I’m seeing something very similar among Christians. I’ve received a remarkable response as I’ve traveled speaking on the topic of my new book, Culture Making: Recovering Our Creative Calling. One of the themes of that book, as I shared at Q in 2007, is that in recent decades the dominant postures of evangelical Christians toward culture have been critique and consumption, not cultivation or creation. I’ve lost count of how many people have told me they have grown dissatisfied with just being critics or consumers of culture. We are eager to move beyond a passive, reactive posture toward the culture around us — we’ve realized it’s no good either for the church’s mission or for our own souls. Christians are not only leveling critiques at the excesses of consumerism, they are coming up with creative alternatives like the Advent Conspiracy, which redirects Christmas spending toward water projects around the world with the slogan “compassion, not consumption.”
In many ways this disenchantment with consumer culture, both in mainstream culture and among many Christians, is a welcome and encouraging development. Christians of all people, whose founding story begins with a call to creativity and cultivation, and whose understanding of sin begins with an act of disobedient consumption, have every reason to welcome our culture’s tentative turn away from the fleeting satisfactions of purchases.
I just wish I was sure that this trend is good news.
UNDISCIPLINED CREATIVITY
For here is the problem with our turn toward participation and a kind of creative involvement: it can easily replicate the pattern of purchases all over again, except this time the “purchased” good is our own creativity.

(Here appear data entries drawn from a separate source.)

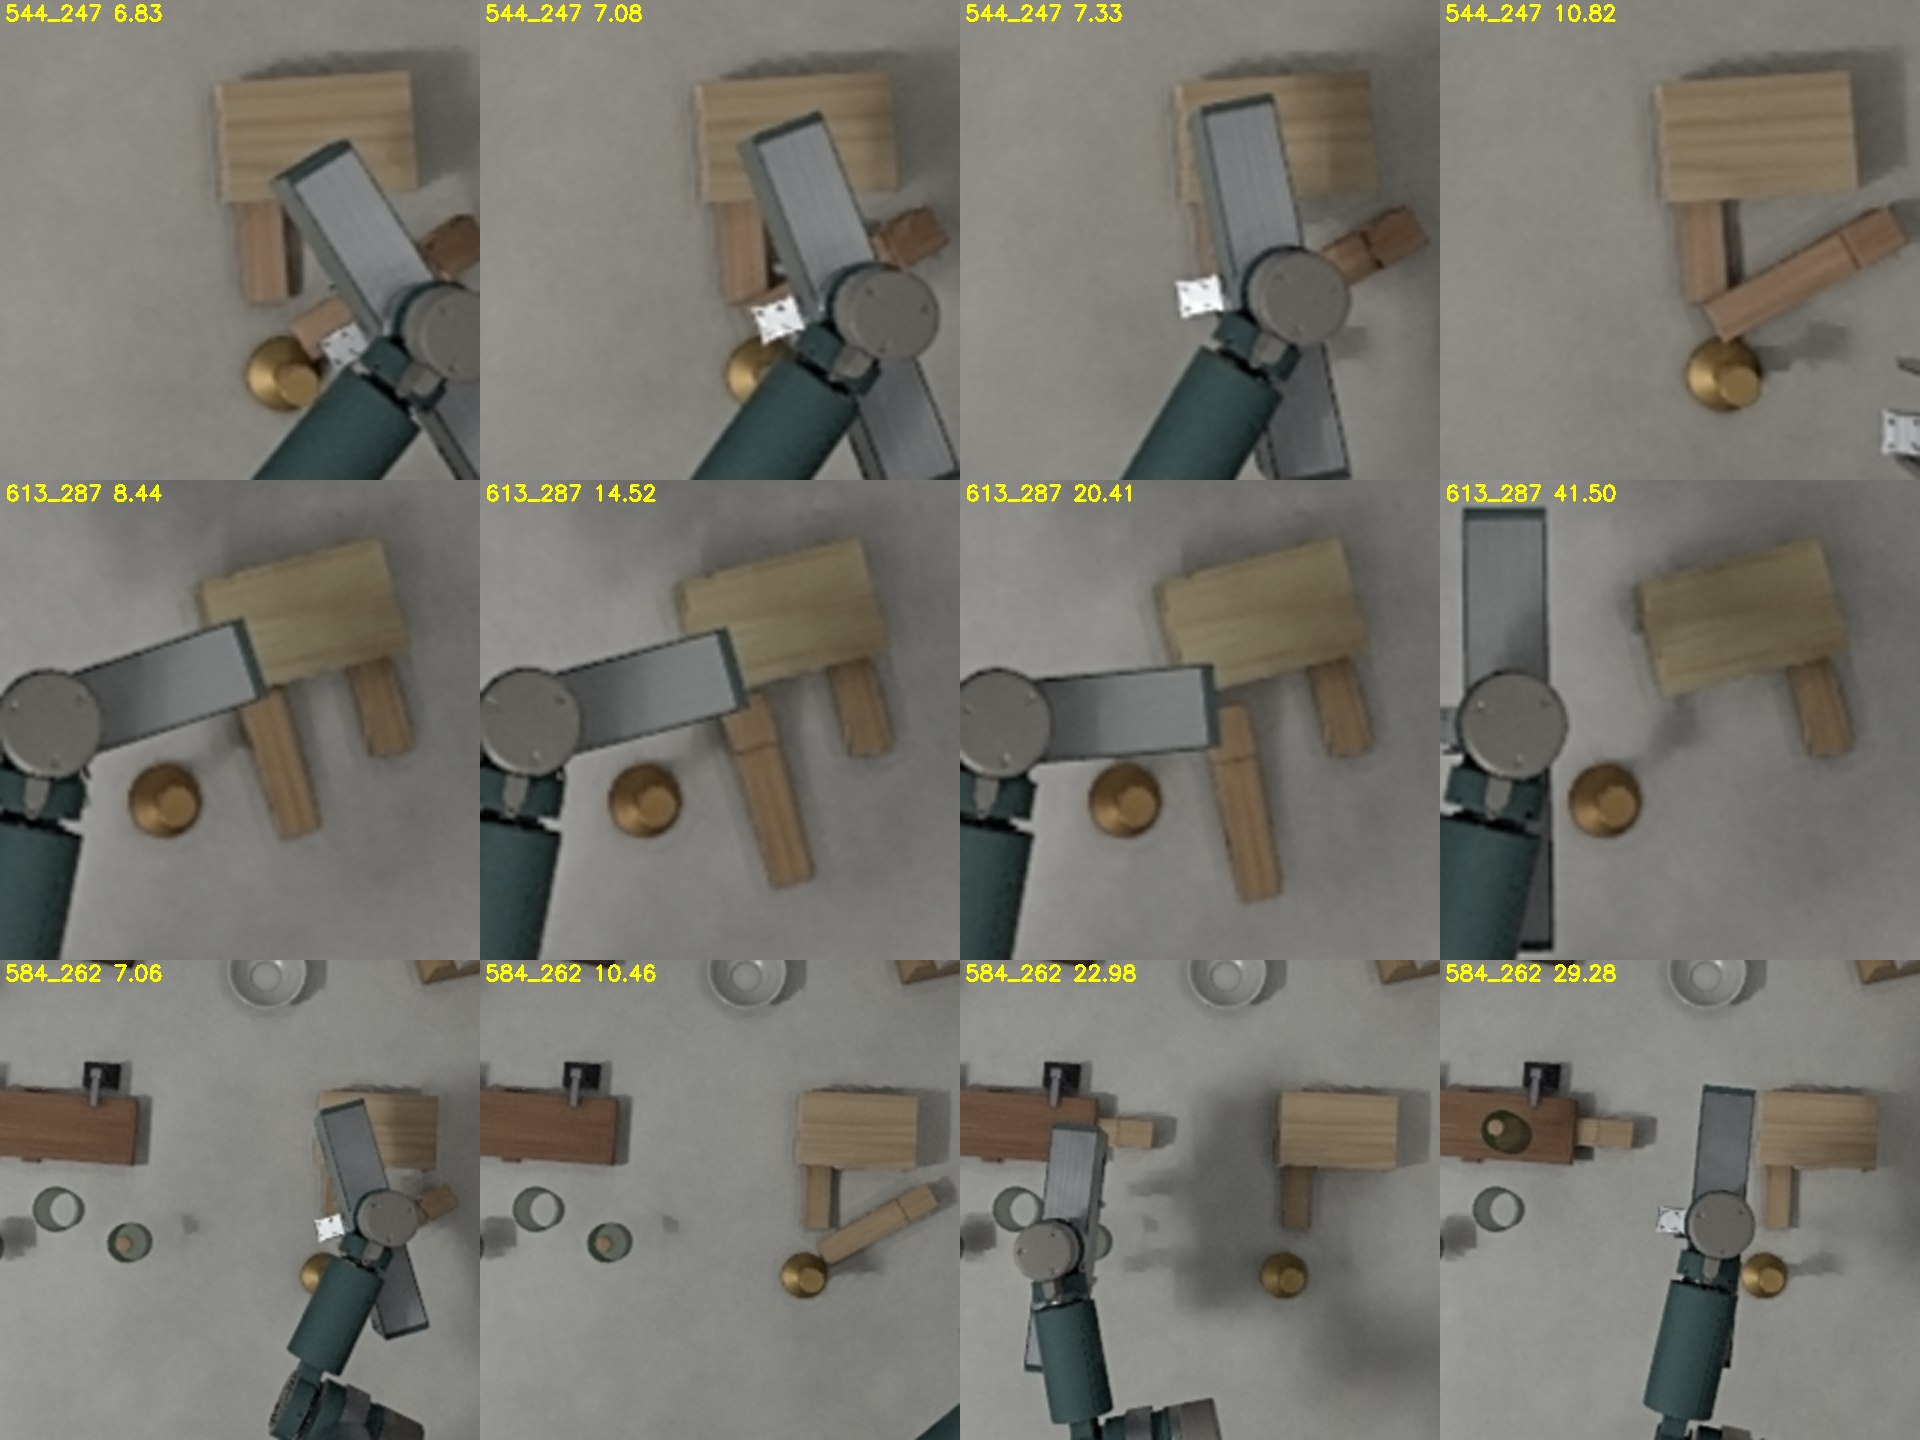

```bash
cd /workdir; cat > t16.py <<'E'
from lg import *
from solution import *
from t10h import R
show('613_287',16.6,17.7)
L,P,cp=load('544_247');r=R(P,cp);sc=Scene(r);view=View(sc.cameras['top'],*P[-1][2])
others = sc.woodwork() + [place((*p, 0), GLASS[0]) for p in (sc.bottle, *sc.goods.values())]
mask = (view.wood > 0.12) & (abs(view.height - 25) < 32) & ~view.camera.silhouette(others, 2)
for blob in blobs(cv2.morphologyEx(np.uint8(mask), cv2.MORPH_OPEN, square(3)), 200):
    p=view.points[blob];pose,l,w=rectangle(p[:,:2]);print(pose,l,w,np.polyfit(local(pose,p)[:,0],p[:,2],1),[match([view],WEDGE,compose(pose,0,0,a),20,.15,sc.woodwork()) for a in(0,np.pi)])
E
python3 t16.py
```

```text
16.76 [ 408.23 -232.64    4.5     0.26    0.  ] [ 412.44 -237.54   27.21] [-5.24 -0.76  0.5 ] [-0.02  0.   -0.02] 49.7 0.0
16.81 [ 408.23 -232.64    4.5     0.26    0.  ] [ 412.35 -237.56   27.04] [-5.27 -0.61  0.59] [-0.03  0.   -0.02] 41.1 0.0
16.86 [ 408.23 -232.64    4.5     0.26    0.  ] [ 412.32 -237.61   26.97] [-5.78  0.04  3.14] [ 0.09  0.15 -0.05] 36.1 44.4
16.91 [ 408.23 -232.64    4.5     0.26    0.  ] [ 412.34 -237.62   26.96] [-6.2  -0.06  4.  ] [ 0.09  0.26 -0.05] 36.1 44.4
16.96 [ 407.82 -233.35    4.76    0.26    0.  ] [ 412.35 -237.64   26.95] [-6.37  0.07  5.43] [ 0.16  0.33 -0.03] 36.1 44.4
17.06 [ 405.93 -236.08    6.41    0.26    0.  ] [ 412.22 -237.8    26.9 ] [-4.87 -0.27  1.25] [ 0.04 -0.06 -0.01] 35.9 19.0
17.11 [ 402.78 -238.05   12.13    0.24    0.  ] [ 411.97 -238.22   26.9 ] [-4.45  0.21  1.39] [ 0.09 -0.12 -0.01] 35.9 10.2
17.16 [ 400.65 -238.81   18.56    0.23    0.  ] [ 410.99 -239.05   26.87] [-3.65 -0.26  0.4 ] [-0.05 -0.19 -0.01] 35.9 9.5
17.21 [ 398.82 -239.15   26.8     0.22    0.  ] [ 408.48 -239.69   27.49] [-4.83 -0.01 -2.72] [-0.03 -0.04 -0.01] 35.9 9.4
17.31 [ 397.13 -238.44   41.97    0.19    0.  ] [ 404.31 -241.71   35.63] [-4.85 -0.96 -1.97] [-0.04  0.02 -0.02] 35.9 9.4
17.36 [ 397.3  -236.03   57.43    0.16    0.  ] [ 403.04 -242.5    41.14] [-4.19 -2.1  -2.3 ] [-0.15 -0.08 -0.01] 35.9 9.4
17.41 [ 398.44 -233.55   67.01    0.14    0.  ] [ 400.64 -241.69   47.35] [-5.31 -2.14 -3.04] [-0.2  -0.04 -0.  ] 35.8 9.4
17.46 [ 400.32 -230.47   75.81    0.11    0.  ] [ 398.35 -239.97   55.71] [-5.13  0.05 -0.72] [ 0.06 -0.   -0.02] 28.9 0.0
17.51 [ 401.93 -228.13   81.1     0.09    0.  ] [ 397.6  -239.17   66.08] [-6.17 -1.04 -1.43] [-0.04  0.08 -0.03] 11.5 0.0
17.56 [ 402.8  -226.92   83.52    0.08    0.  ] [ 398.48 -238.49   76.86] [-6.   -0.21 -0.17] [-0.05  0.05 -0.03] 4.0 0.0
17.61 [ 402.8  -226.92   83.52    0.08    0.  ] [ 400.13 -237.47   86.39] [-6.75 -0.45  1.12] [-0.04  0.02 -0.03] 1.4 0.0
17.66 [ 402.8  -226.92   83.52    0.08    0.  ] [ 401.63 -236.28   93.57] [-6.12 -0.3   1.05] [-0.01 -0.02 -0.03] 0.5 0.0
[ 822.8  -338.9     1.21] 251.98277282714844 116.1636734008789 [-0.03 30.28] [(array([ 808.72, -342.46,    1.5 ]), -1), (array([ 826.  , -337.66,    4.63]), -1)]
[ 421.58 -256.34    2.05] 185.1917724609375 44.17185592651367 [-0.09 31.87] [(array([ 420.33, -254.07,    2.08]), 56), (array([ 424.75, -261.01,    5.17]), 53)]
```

Consider one of the most prodigious examples of mass creativity since the rise of the Internet: the phenomenon of weblogs, those outposts of personal expression that captured so much attention and occupied so much of the time of pajama-clad netizens in the early years of the twenty-first century. One of the early pioneers in bringing blogs to the masses, especially the teenage masses, was the Web site LiveJournal, which made it easy for anyone to easily broadcast their latest musings to their friends and the general public. (LiveJournal may seem passé today, just as Facebook probably will by this time next year, but according to Alexa, LiveJournal’s worldwide traffic rank in June 2008 was still a very respectable 54.) In 2005 LiveJournal released some fascinating information about the blogs it hosted. Two hundred ninety thousand LiveJournal users had updated their blogs in the past 30 days (and as all bloggers know, if you haven’t updated your blog in 30 days, you don’t have a blog). That was 20 percent of LiveJournal’s total registered users — meaning that 1.16M LiveJournal users had effectively abandoned their blogs.
What did the satisfaction curve look like for those 1,116,000 people? Perhaps you are one of them. Do you recall the euphoria when your blog site first went live? The excitement of posting your thoughts about politics, the church, contemporary culture, the meaning of life — not to mention the most fascinating topic of all, blogging itself?
The second and third days were not quite as exciting, but of course you still had lots of pent-up creativity to express. Witty posts about your English class, updates on your plans for the weekend, a carefully crafted examination of the pros and cons of getting a new cell phone. Day four featured a photograph of your dog. Then there was the first week’s traffic report, where you discovered that all your creative output had been viewed by a grand total of 23 people, four of whom were your mom.